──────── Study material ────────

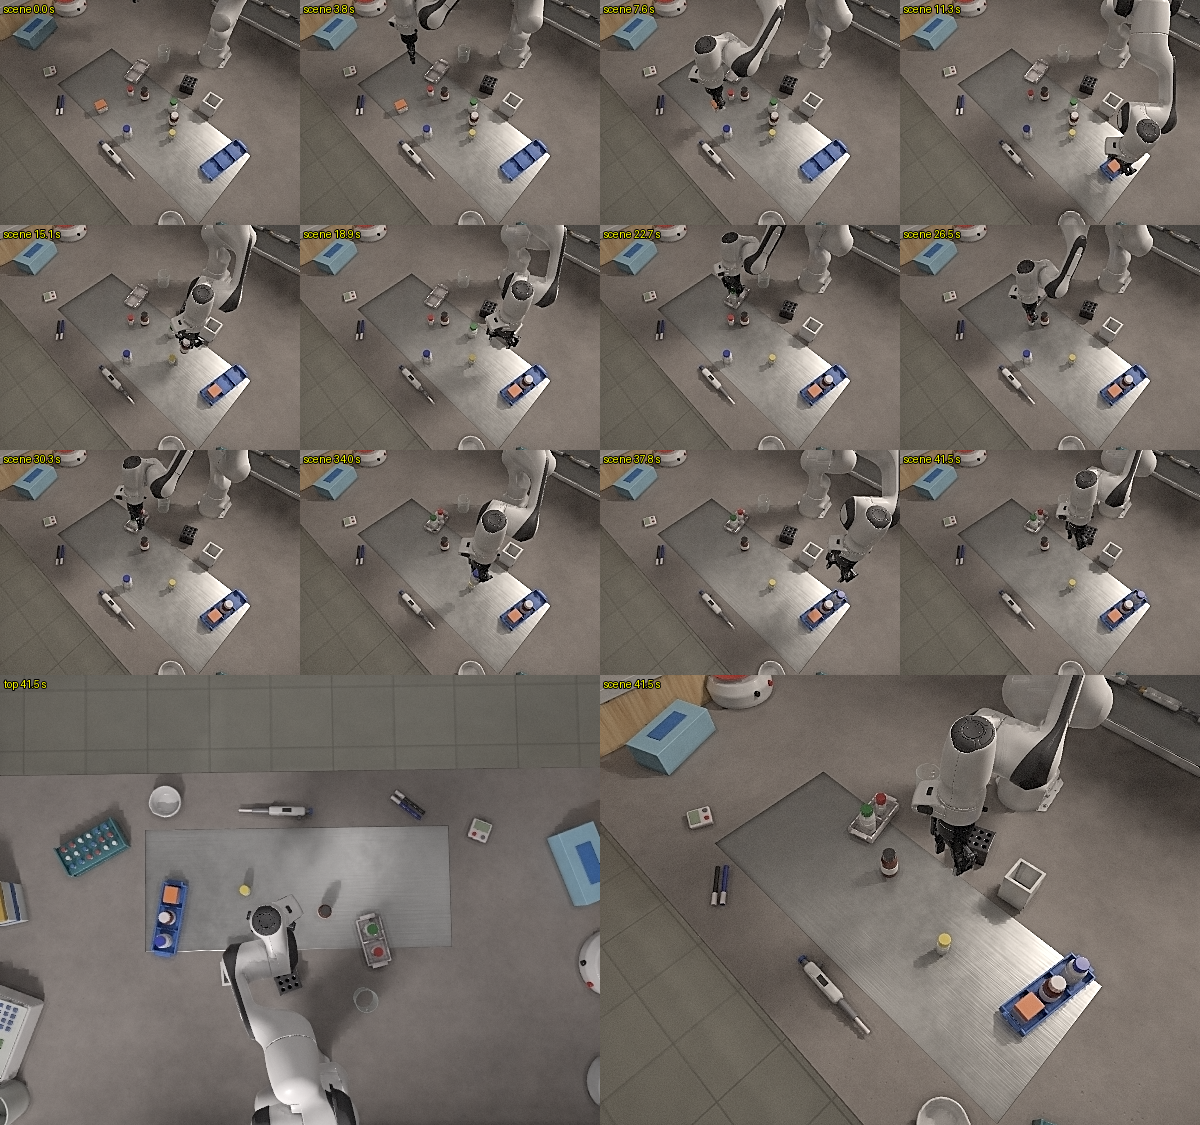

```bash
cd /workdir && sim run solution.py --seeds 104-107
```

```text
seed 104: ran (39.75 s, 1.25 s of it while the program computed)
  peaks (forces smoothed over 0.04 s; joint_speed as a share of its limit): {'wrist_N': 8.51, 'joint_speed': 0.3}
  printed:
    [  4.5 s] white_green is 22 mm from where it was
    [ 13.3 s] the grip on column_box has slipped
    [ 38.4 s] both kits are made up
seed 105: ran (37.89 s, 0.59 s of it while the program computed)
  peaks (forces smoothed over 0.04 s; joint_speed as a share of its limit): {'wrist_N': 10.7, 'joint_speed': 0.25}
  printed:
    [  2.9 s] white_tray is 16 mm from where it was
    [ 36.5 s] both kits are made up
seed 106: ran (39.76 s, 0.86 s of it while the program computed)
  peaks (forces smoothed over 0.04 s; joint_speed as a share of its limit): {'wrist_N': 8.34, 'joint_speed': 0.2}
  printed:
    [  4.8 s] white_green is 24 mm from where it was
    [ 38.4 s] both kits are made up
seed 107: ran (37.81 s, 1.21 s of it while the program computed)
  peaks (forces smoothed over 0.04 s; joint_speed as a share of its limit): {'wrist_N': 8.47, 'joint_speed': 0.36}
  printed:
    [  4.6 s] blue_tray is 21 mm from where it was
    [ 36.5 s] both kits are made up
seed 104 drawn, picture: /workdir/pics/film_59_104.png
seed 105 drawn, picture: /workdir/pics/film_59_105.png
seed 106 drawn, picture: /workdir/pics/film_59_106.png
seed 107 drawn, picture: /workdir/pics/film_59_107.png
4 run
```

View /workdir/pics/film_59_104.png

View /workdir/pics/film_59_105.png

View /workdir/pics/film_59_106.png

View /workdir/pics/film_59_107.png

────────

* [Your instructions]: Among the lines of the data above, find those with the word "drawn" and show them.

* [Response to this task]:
seed 104 drawn, picture: /workdir/pics/film_59_104.png
seed 105 drawn, picture: /workdir/pics/film_59_105.png
seed 106 drawn, picture: /workdir/pics/film_59_106.png
seed 107 drawn, picture: /workdir/pics/film_59_107.png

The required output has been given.